JAKARTA (AFP) - - Six people were killed, dozens injured and hundreds forced to flee their homes after floods in Indonesia following days of heavy rain, officials said Saturday.
Water as high as one metre (three feet) had submerged Situbondo district in Indonesia's densely populated East Java since Friday evening, but started to recede Saturday, the health ministry said. "Two people were killed, one hospitalised and 27 others injured in Situbondo floods," Rustam Pakaya, a health ministry official, said in a text message received by AFP. Separately, four people died and hundreds forced to evacuate their homes due to severe floods in eastern Indonesia, Sentianus Medi of the local disaster management centre said earlier in the day.

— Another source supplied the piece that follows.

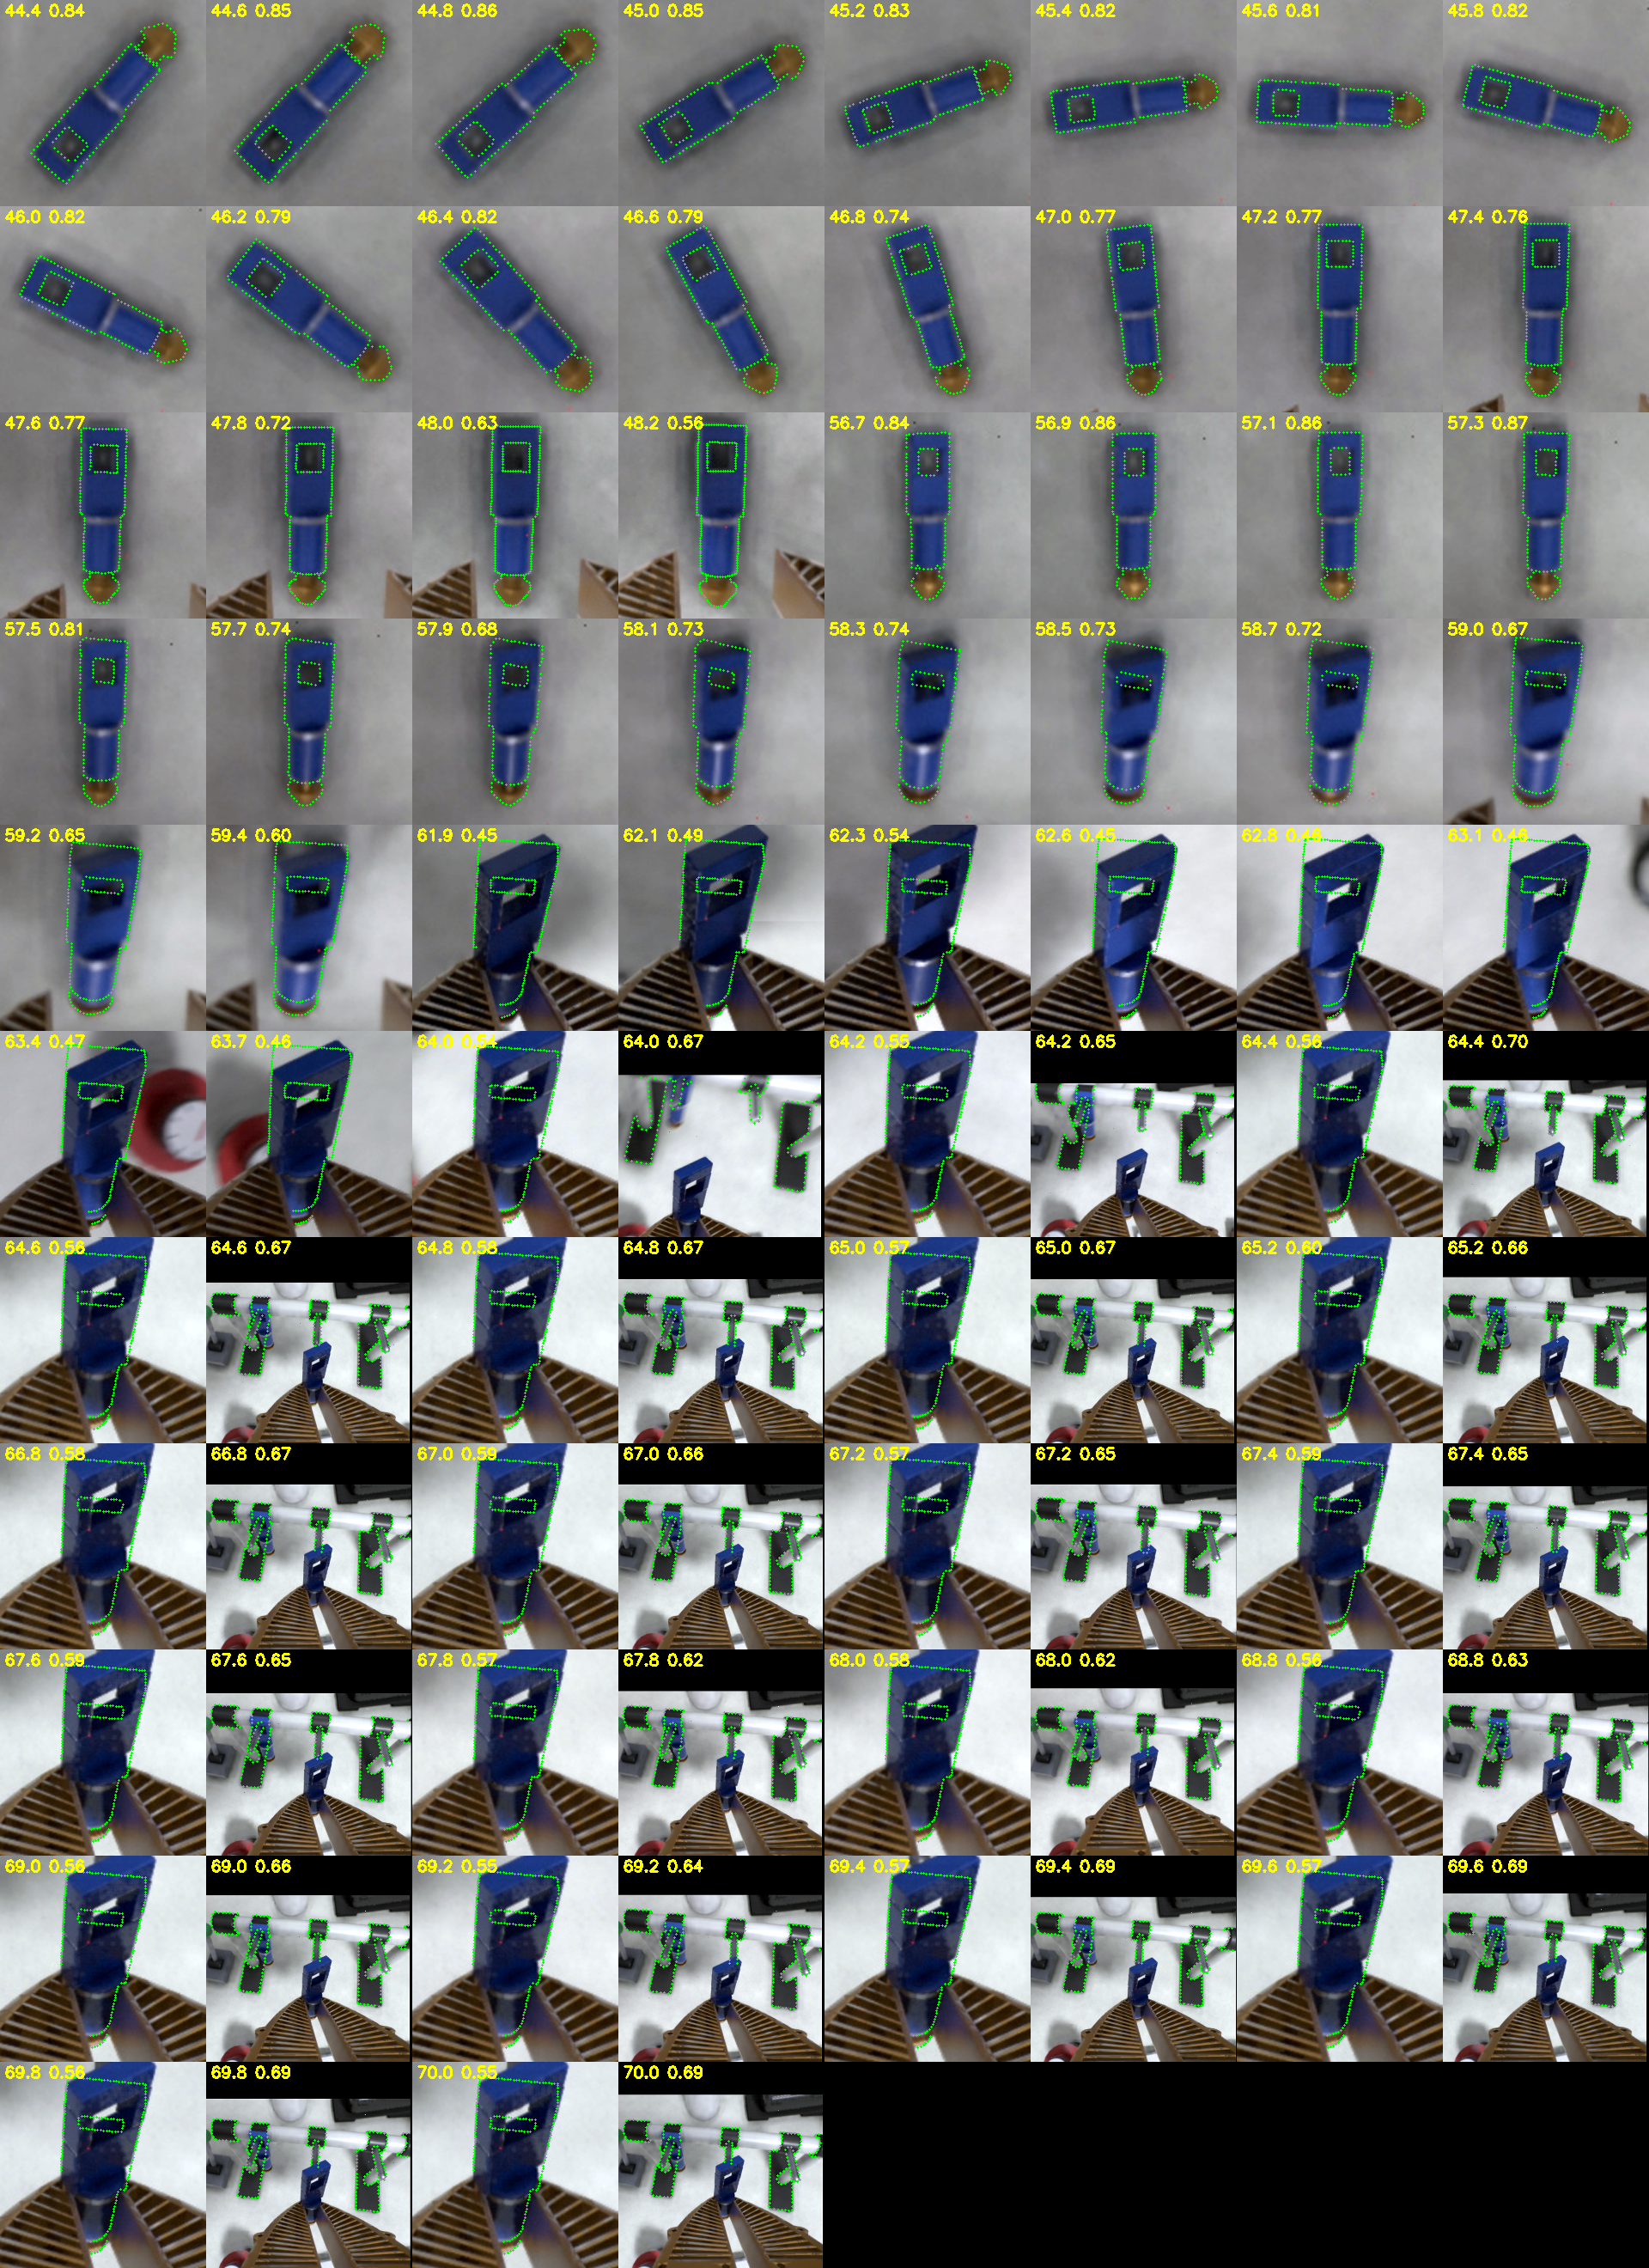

He said all four victims drowned after rivers overflowed following three days of heavy rain. "Four people in three districts in East Nusa Tenggara province were killed yesterday (Friday)," he told reporters. "They all lived on riverbanks." The official said more than 500 people had left their homes and 1,000 hectares (2,500 acres) of rice fields were under water.
Landslides and flooding are common in Indonesia during the rainy season, which hits its peak from December to February. Torrential rain across Central and East Java provinces at the start of the year triggered landslides and floods that killed more than 100 people and displaced tens of thousands.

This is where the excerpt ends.